No one mentioned the TAX advantages to leasing!!
I own a small business (unrelated to real estate) and have leased a car throughout my time in business (17 years). The tax benefit is that you can expense your entire lease payment off your top line taxes, whereas with a loan you can only expense the miles/depreciation. The lease begins to make more and more sense the more your yearly income is, and the more expensive the lease is. Thats why high income folks like doctors and lawyers etc are always driving brand new cars. They aren't idiots right? So how does the math work?
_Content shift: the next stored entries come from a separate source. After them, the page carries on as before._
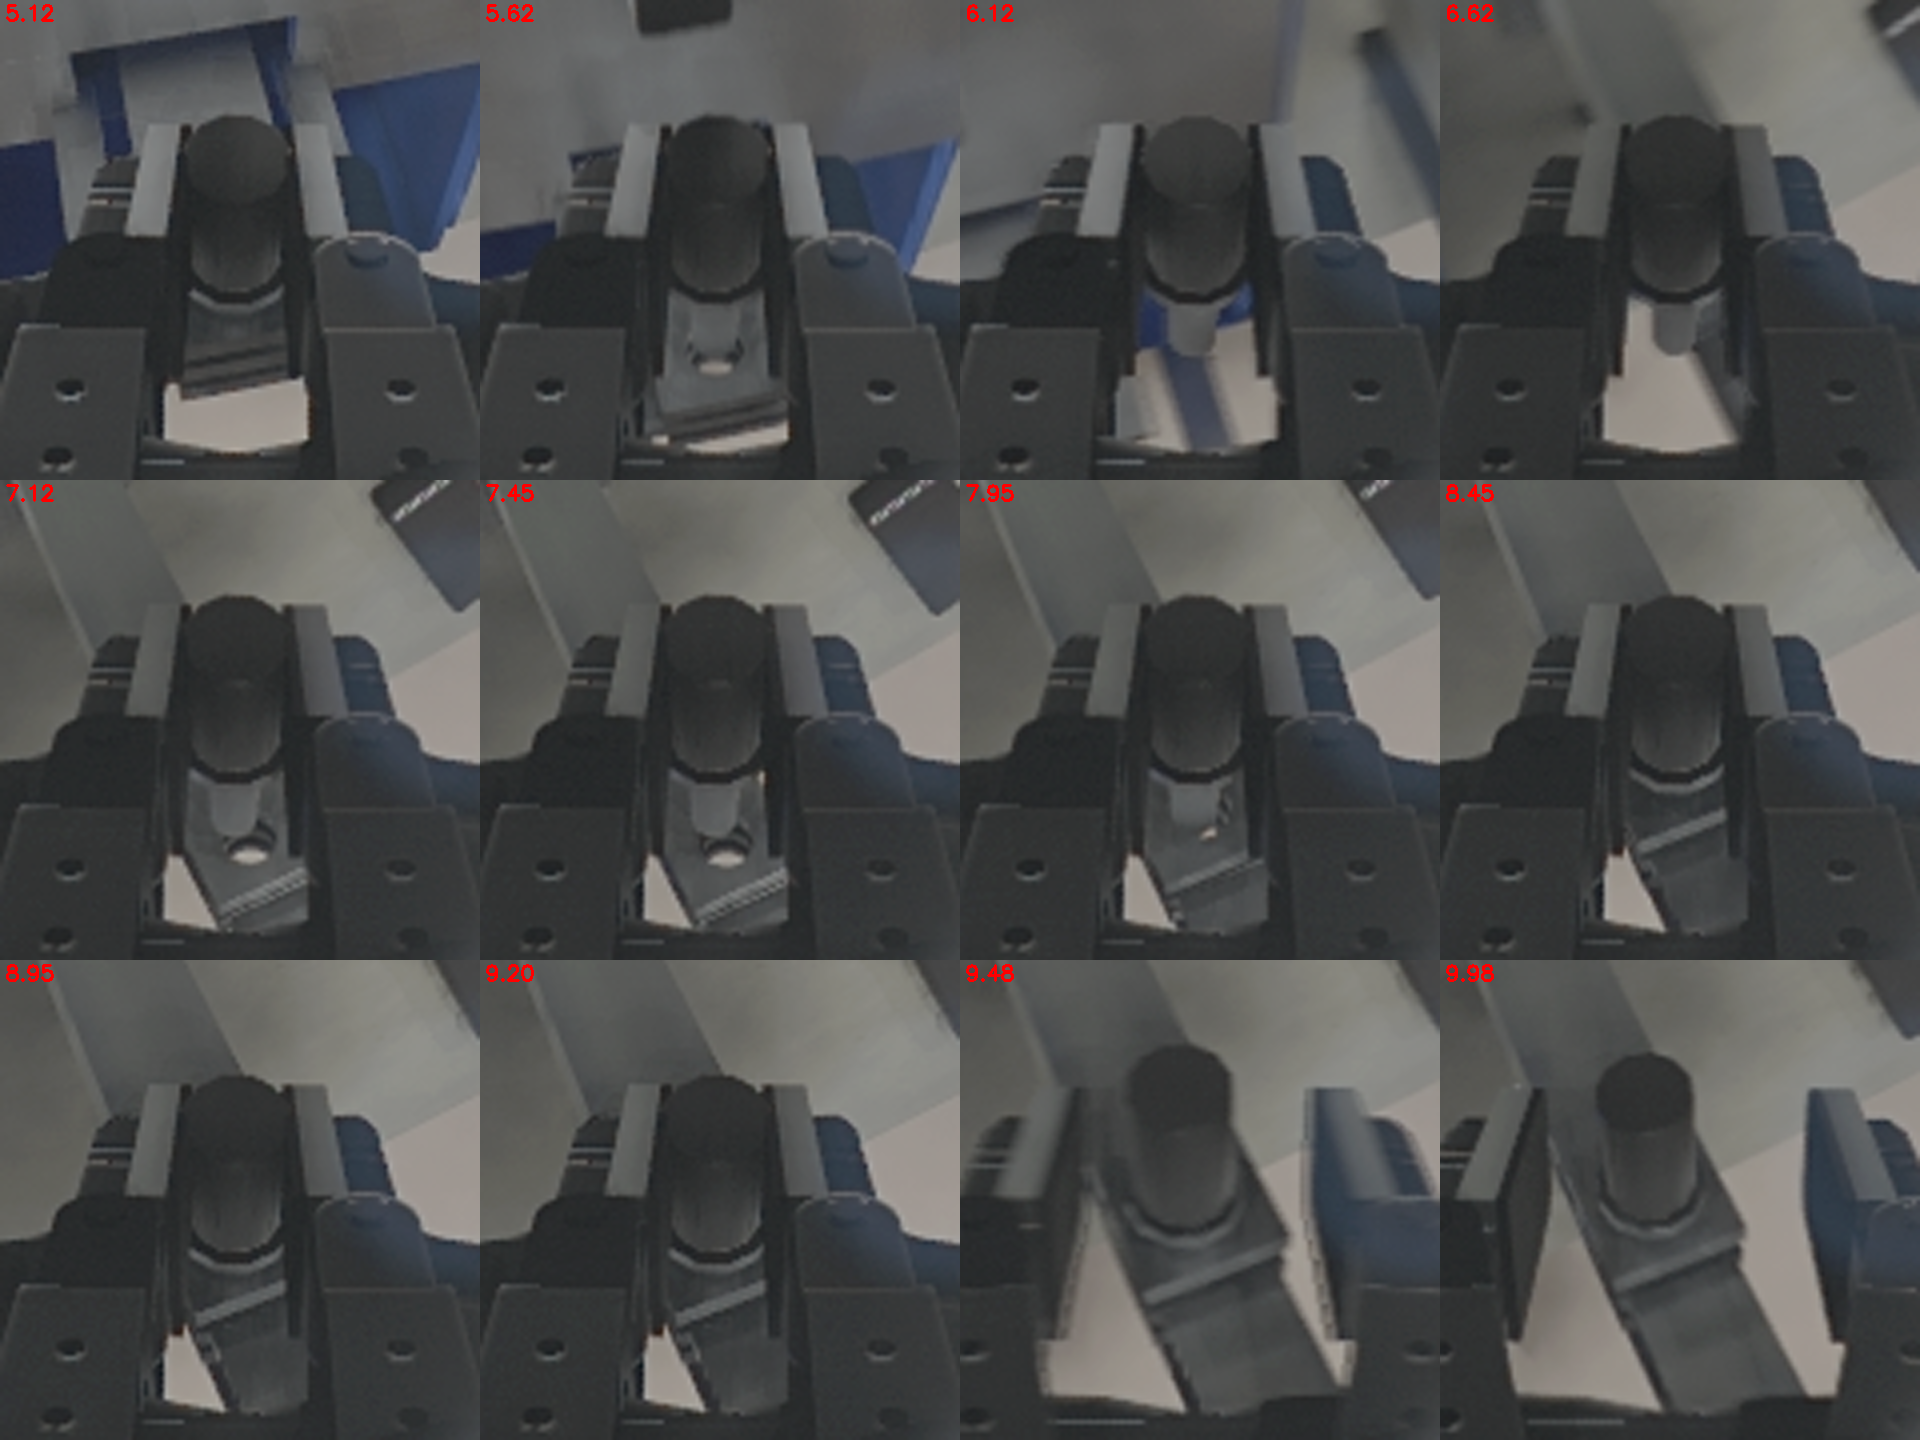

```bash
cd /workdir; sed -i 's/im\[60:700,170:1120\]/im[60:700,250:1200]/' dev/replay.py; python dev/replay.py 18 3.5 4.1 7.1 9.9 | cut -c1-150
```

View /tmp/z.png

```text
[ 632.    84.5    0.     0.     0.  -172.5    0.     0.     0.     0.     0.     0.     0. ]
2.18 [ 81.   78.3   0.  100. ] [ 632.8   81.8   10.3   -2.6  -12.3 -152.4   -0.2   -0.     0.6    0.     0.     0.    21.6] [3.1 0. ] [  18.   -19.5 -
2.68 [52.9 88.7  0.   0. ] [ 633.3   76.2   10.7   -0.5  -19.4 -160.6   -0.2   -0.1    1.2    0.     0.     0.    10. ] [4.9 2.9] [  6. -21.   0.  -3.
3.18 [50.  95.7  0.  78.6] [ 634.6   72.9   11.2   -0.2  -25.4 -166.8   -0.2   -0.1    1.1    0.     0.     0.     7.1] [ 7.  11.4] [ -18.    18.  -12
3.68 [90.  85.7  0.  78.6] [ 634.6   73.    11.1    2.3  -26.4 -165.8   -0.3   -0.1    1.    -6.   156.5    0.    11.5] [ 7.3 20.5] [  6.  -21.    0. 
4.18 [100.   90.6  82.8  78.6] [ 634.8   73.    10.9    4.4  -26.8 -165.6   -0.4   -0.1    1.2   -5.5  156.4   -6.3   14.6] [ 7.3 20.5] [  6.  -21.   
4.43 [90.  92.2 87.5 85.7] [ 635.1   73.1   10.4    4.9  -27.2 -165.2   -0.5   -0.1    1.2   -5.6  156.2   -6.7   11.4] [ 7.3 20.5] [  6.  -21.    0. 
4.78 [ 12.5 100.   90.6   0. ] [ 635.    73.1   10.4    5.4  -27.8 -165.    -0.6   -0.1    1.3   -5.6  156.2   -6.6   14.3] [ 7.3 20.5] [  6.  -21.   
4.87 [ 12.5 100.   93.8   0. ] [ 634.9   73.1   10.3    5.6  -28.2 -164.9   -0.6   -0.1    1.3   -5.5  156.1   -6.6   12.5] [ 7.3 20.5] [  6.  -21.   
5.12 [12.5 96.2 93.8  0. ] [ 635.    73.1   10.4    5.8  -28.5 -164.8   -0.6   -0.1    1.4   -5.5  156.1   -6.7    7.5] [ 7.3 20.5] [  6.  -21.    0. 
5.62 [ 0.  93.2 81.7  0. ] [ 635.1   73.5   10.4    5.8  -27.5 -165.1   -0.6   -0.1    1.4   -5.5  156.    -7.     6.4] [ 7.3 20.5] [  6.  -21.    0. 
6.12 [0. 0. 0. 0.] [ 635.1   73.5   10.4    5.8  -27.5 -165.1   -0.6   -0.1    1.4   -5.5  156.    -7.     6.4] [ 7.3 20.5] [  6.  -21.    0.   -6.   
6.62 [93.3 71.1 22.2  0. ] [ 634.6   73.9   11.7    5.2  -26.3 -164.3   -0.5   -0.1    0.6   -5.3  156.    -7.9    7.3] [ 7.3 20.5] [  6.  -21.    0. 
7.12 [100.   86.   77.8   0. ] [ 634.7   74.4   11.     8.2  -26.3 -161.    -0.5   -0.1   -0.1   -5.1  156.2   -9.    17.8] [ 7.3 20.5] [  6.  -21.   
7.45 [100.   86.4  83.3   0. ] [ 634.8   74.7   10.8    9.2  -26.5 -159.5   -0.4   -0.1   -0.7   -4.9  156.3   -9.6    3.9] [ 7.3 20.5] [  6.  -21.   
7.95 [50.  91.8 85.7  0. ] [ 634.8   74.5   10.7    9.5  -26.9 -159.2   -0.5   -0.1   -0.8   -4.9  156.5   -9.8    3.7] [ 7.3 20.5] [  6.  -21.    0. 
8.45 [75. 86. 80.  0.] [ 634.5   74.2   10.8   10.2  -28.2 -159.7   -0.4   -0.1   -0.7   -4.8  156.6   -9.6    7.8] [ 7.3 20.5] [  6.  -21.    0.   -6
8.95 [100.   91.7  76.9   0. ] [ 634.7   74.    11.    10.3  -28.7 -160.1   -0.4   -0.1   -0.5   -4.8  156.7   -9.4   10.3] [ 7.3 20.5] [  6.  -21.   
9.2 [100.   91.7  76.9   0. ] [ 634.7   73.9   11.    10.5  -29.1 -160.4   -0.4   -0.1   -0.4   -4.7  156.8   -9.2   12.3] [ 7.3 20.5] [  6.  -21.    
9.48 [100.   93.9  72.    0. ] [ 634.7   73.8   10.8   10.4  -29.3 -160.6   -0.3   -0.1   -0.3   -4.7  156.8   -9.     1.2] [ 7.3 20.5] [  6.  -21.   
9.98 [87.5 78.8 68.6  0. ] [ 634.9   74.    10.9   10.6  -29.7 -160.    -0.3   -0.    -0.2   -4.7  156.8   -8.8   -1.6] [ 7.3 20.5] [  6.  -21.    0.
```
Lets say you make $60k a year and you lease a car for $500 a month ($6k a year). That $6k is expensed from your $60k income reducing your income to $54k. To figure out how much you saved you would calculated your taxes owed at $60k and then calculate your tax owed on $54k and subtract it from the first number. So what would the EFFECTIVE cost of your lease actually be? Its actually $6k (yearly lease) minus your tax savings. The result is what you ACTUALLY pay to drive that new car. You can ballpark this math by simply calculating the net amount through your tax bracket pecentage. So if you are in the 22% tax bracket, you subtract 22% of the lease payment. So you are only really paying 78% of that lease payment and the rest is savings from the tax benefit.
It makes even more sense if you make lots of money and you are in the highest tax bracket. Imagine 37% tax benefit taken off your lease payment. a $1,000 a month lease on a fancy BMW X5 would cost you only $630 a month once you factor in the tax advantages. If you pulled up at a traffic light next to someone with an X5 that they bought on a loan, their payment is most likely more like $1,500 a month or more. Your NET expense is $630 a month and you drive the same car!
The last point on taxes sometimes makes a HUGE difference for people. for the tax year 2018 If your taxable income after all expensing is $77,401 because you don't have a lease payment to expense, your tax bracket is 22%. If you have $10,000 a year in lease payments your taxable income is $67,401 and now you are in the 12% tax bracket.
Disclaimer, I am not an accountant and there could be things wrong with this math. But this is how I have always understood it.